Afgelopen
zondag hoorde ik in boekhandel Donner Wim Brands enthousiast over dit door hem
en Jeroen van Kan samengestelde boek praten. Ik wilde het meteen lezen. De twee
hebben een selectie gemaakt van 51 typische Nederlandse voorwerpen en mensen
gevraagd er een stukje over te schrijven.
Het zijn
leuke korte verhalen, beschouwingen en herinneringen geworden, over de
fluitketel, de tompoes, de bloembol, de klomp, de bolknak, de tuinkabouter,
enzovoorts. Niet alleen de traditionele voorwerpen komen voorbij, ook de
xtc-pil, de bugaboo en de stormparaplu. A.L. Snijders, Frits Spits, Maarten ’t
Hart, Youp van ’t Hek, Paul Witteman en nog 46 anderen leverden een bijdrage.
De
onhandige titel ‘Nederland, een objectief zelfportret in 51 voorwerpen’ bekt
niet echt lekker. Waar dat ‘objectief’ op slaat werd mij bij lezing niet
duidelijk. Maar dat is een detail, het gaat om de inhoud van dit mooie boek.
Mano
Bouzamour schrijft over de bierfiets. In het gezin waar hij opgroeide was
alcohol strikt verboden. De bierfiets stond voor zijn ouders gelijk aan de hel.

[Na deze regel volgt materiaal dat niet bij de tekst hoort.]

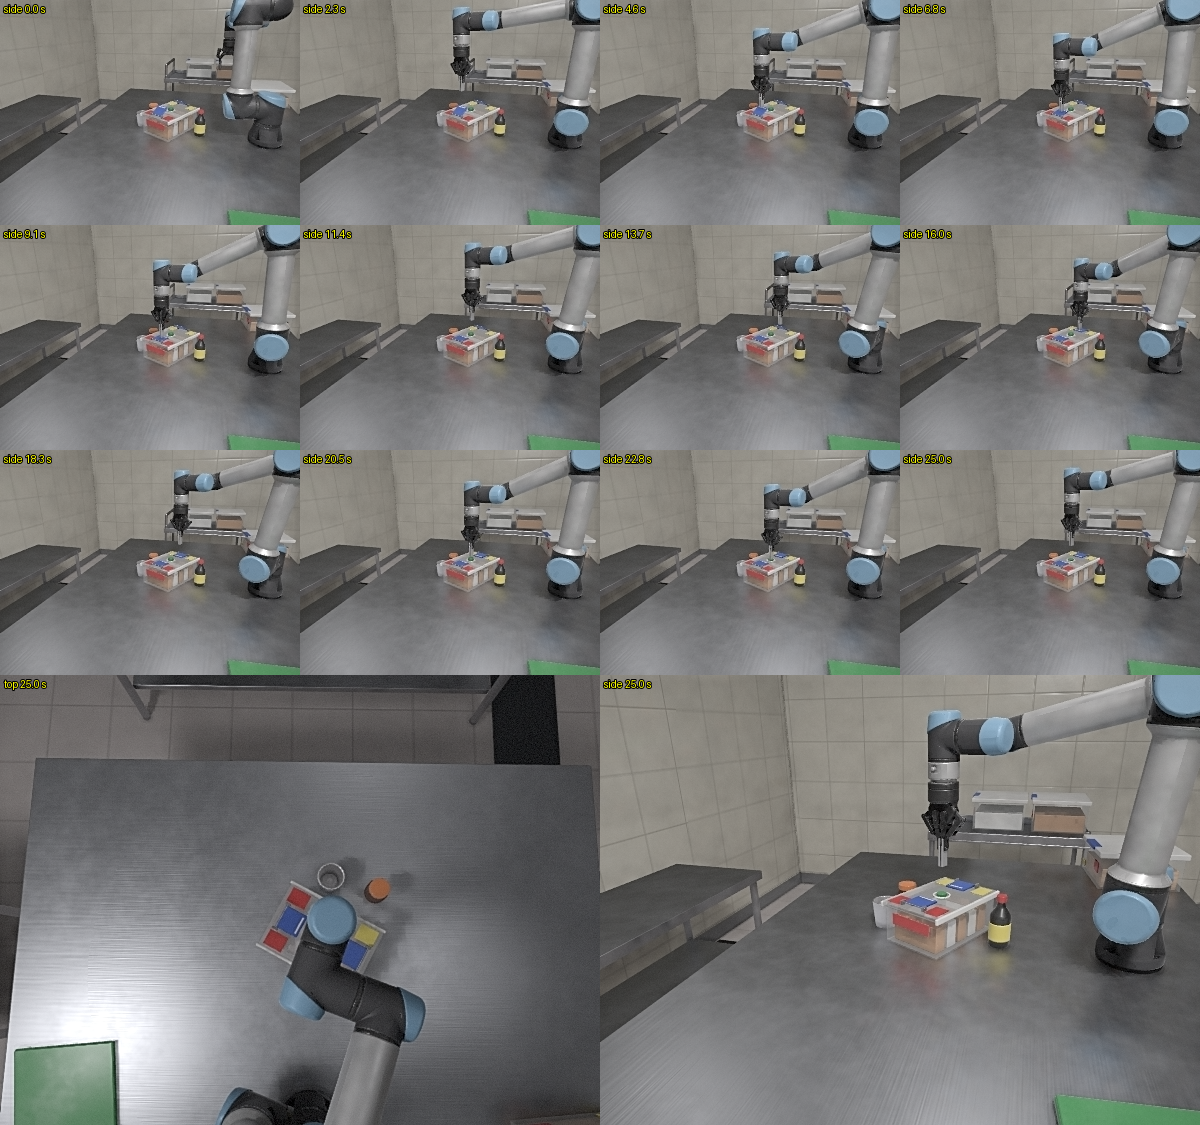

Hij verlangde er juist sterk naar, wilde er op zijn verjaardag met vrienden op
fietsen. Hij weet nog wat hij dacht na het drinken van zijn eerste slok bier:
“zo smaakt de hel. Verdomd lekker.”
Wat de
fiets betreft, Franca Treur houdt een pleidooi om ons imago als fietsland wat
op te krikken. De Denen hebben ons namelijk ingehaald als fietsgidsland. Er
zijn daar meer fietspaden en het koningshuis rijdt als vanzelfsprekend op de
fiets. Maxima en Alexander moeten volgens Treur deze gewoonte snel overnemen.
Frank
Westerman, schrijver van het stukje over de fietspaddenstoel, heeft kennelijk al
een tijdje niet gefietst. De paddenstoelen zijn op veel plaatsen vervangen door
borden waarop de fietsknooppunten staan aangegeven. Zij zijn niet minder
Hollands en de kans op verdwalen is teruggebracht naar nul.
De meeste voorwerpen
zijn heel herkenbaar. Soms heb je aan weinig woorden genoeg. Thomas Verbogt
begint zijn hilarische stuk over de geitenwollen sok als volgt. “Mijn
studententijd speelde zich af in Nijmegen. En ook nog in de jaren zeventig. Qua
geitenwollen sokken ben ik nu al min of meer klaar. Nijmegen, jaren zeventig,
punt. Iedereen weet wat er aan de hand was.”
Prachtig is
ook de bijdrage van Adriaan van Dis over de vlakspoeler. Hij kent deze toiletvorm
onder de benaming ‘plateauplee’, “waarop je je ontlasting kon zien dampen” en hij
mijmert weg bij herinneringen over de compacte drol en de tweede passage na het
nuttigen van gepeperd Indisch eten.
In veel
verhalen klinkt nostalgie door. In het stukje over de washand wordt door Jeroen
van Kan met weemoed gesproken over dit voorwerp. De culturele ommezwaai - die
gepaard ging met o.a. de verkiezing van de grootste Nederlander -en die ons
nationaal bewustzijn zou hebben versterkt, vervult hem met onbehagen.
Het
spionnetje, de yoghurtdruiper of de sjoelbak worden met vertedering bekeken.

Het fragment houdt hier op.